Two key aspects of the relationship between taxation and coercion will be particularly examined:
· Coercion during the collection of taxes
Seen primarily as a means to prevent non-payment of taxes, we are particularly interested in forms of pressure, such as intimidation. The role of institutional or non-state forces in fulfilling this task is of particular interest to us. This workshop will pay special attention to the actors involved in fiscal administration and coercion, to highlight collaborations and/or competitions between law enforcement and tax officials. Is there a discernible rationale linking different types of taxes with different actors? We also aim to explore the varying degrees of coercion, including the use of physical force, the types of constraints, and the scales of penalties. In this context, we are equally interested in theoretical discussions about the links between taxation and coercion.

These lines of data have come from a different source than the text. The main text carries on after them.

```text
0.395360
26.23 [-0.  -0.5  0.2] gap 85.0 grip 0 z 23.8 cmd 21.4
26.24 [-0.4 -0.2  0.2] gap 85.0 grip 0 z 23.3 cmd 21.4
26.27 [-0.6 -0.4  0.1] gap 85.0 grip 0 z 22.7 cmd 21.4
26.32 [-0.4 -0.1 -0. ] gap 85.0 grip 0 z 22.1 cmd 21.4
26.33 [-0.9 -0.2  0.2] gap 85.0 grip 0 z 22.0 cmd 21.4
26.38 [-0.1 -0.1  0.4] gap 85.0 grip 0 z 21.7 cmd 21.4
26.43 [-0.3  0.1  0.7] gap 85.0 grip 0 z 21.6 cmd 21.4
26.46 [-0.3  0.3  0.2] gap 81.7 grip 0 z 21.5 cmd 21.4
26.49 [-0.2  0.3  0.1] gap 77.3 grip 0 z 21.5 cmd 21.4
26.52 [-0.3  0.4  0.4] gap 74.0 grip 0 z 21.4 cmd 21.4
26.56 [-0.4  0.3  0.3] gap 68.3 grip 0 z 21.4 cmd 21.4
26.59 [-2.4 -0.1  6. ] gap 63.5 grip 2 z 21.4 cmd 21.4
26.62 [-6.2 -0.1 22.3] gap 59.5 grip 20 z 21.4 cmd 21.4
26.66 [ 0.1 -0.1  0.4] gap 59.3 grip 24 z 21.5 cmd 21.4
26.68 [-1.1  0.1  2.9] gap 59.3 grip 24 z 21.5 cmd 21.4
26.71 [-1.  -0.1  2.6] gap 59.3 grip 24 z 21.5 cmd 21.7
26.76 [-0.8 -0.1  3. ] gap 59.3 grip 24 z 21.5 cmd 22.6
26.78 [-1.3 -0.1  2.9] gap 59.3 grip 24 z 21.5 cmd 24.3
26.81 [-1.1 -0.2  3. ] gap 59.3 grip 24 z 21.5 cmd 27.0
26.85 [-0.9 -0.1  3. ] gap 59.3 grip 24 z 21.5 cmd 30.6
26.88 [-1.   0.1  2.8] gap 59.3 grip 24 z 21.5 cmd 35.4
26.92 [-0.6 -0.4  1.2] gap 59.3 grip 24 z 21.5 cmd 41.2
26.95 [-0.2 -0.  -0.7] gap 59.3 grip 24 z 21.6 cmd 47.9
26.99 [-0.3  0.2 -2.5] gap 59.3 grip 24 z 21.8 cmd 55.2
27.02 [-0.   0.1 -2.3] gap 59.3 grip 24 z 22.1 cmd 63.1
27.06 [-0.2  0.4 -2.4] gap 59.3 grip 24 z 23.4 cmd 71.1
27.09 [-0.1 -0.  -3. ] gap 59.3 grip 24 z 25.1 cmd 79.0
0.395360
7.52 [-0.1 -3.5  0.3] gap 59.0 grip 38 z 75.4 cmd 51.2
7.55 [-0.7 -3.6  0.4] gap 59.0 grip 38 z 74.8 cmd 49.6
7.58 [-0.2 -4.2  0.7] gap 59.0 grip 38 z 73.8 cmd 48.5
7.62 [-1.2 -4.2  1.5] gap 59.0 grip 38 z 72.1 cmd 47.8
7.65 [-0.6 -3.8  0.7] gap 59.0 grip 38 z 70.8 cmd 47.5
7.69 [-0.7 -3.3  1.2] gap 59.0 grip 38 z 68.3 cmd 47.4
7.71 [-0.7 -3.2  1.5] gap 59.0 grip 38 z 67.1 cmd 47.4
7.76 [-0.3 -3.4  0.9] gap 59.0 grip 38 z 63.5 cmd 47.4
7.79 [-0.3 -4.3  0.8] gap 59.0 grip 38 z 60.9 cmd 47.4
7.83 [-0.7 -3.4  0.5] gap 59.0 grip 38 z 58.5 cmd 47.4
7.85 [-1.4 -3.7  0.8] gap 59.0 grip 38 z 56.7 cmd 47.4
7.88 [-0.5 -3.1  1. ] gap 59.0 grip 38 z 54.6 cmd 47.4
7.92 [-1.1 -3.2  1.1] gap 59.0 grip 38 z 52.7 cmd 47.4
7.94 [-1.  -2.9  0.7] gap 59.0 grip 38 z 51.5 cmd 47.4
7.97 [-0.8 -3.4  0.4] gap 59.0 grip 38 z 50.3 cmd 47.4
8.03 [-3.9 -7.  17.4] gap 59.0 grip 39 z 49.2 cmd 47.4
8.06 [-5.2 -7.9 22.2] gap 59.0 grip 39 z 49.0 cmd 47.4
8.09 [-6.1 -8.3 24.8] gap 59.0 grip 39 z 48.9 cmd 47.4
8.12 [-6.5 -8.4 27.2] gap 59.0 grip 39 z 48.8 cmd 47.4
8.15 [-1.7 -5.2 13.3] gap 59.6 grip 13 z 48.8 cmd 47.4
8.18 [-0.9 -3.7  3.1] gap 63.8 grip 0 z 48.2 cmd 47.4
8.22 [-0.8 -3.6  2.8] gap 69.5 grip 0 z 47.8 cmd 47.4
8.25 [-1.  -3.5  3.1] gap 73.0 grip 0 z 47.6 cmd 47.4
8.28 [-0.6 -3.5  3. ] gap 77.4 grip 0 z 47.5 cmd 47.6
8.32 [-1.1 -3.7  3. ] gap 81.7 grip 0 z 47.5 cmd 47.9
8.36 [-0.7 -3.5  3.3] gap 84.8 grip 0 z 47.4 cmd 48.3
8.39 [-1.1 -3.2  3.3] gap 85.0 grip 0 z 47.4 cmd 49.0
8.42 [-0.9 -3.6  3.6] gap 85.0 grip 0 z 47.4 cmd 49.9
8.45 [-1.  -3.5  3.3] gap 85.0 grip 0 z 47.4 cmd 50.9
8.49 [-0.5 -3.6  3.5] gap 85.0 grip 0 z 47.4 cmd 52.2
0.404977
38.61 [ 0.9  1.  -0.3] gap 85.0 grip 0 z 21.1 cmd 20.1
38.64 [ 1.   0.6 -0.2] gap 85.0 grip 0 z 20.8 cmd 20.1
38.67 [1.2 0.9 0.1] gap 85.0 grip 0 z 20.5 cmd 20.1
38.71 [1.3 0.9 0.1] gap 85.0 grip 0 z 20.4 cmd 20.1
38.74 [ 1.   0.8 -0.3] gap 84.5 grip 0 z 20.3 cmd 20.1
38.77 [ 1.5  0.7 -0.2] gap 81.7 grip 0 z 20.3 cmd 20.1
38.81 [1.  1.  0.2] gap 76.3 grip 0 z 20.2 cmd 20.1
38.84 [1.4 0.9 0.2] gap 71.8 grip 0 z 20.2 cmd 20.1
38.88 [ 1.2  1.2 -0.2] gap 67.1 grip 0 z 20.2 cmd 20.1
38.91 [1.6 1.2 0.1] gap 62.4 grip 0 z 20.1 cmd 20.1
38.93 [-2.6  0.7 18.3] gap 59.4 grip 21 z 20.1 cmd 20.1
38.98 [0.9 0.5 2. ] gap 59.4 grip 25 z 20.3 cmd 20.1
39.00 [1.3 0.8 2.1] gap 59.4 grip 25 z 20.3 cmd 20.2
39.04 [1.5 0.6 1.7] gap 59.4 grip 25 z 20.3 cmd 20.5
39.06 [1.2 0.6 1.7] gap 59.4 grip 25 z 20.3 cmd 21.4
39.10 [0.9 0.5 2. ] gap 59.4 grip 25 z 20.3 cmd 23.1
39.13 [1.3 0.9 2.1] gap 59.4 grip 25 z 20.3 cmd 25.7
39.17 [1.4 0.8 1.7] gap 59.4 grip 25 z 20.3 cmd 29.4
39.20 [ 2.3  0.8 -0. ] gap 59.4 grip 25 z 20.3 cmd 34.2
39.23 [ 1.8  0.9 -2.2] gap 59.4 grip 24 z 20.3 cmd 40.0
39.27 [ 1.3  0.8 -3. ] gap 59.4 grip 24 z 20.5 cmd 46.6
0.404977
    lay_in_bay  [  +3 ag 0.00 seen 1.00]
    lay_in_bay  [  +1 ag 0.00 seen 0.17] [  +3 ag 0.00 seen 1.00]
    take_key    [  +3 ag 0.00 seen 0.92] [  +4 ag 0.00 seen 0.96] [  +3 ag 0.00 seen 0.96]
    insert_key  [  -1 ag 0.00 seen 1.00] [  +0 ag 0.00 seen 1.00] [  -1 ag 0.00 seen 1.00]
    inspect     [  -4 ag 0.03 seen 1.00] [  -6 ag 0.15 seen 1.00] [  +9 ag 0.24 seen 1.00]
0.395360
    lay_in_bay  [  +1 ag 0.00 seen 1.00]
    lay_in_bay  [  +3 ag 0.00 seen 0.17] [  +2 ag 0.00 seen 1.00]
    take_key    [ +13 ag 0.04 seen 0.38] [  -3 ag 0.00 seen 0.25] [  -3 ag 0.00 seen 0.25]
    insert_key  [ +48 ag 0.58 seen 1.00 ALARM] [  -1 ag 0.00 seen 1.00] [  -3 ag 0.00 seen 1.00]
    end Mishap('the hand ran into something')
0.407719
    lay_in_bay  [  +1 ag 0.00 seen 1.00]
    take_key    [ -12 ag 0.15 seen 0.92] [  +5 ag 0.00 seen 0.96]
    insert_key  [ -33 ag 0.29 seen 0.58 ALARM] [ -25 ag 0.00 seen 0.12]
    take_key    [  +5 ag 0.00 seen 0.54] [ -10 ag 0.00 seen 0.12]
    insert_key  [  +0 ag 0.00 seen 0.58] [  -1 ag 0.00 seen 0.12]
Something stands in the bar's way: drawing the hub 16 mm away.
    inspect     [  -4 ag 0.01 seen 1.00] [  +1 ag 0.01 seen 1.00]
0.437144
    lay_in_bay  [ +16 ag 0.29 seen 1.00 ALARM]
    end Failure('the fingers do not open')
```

· Coercion and the use of force in response to tax non-payment.
In contrast, the second focus of our workshop considers coercion as a response to tax non-payment, whether due to delays, such as tax arrears, or outright refusal, sometimes accompanied by revolts labelled as tax-related uprisings. We will examine the role and form that coercion and the use of force take in these scenarios. We will also consider other possible responses that precede or accompany coercion, such as persuasion or negotiation.
Bibliography
Y. Rapoport, Invisible Peasants, Marauding Nomads: Taxation, Tribalism and Rebellion in Mamluk Egypt, Mamluk Studies Review vol. 8, 2004, 1-22.
J. Valk, I. Soto Marin, Ancient Taxation. The Mechanics of Extraction in Comparative Perspective, ISAW/NYU Press, 2021.